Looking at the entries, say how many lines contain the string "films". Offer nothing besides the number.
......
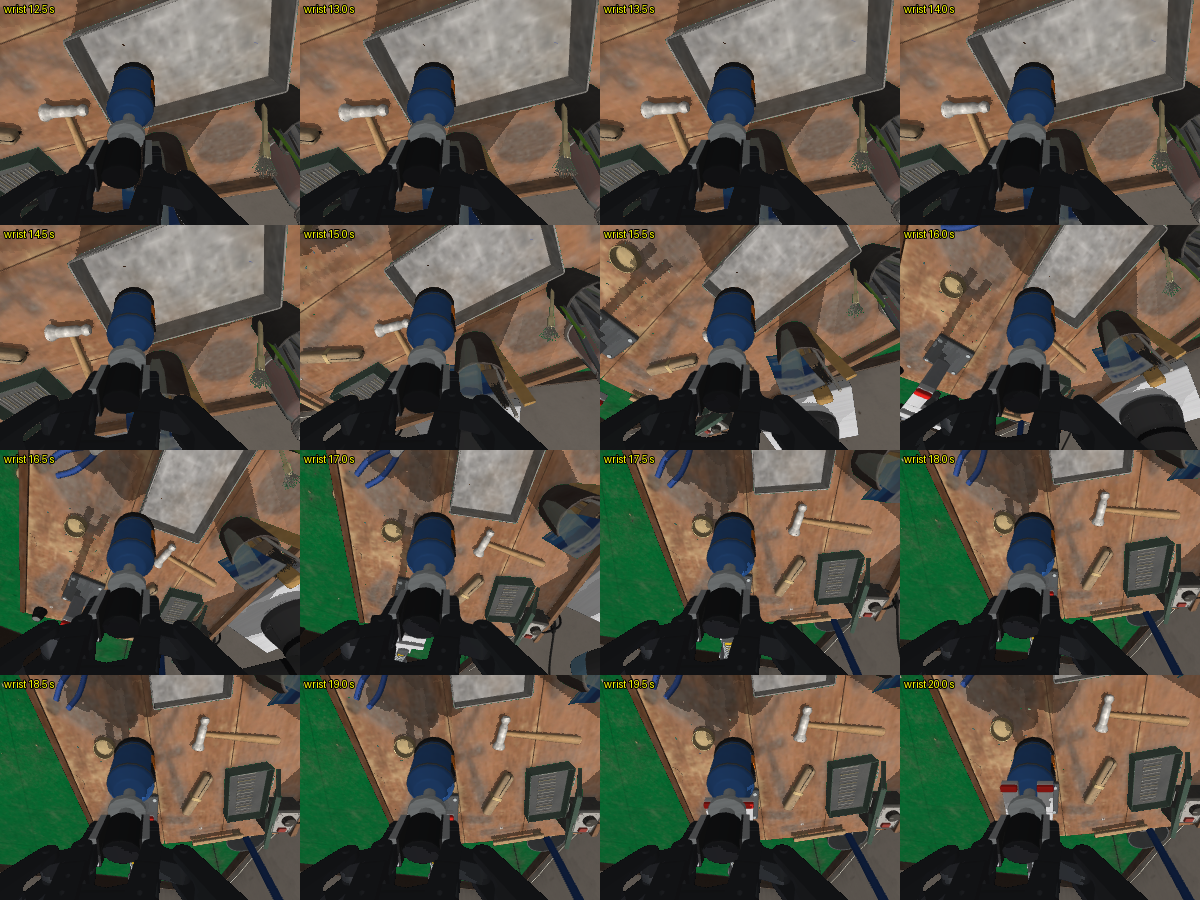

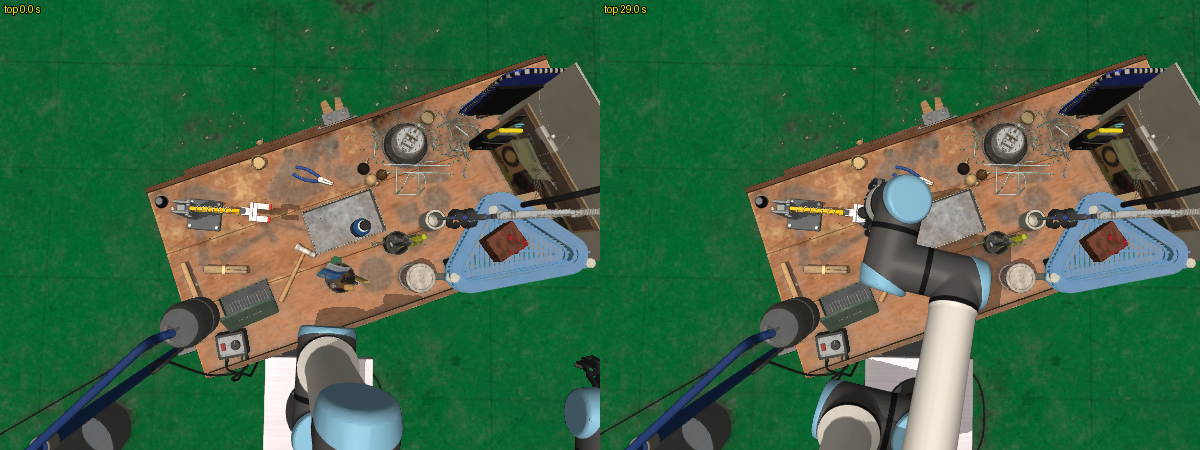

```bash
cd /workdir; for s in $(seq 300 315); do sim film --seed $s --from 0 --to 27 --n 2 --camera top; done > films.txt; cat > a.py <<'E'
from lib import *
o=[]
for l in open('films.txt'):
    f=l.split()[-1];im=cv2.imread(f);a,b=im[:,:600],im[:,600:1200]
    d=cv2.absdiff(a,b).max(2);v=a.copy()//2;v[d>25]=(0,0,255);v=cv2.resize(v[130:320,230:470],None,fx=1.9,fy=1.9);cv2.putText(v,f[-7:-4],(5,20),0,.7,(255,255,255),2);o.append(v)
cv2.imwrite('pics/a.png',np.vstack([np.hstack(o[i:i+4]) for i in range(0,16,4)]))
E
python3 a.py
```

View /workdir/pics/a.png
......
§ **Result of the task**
2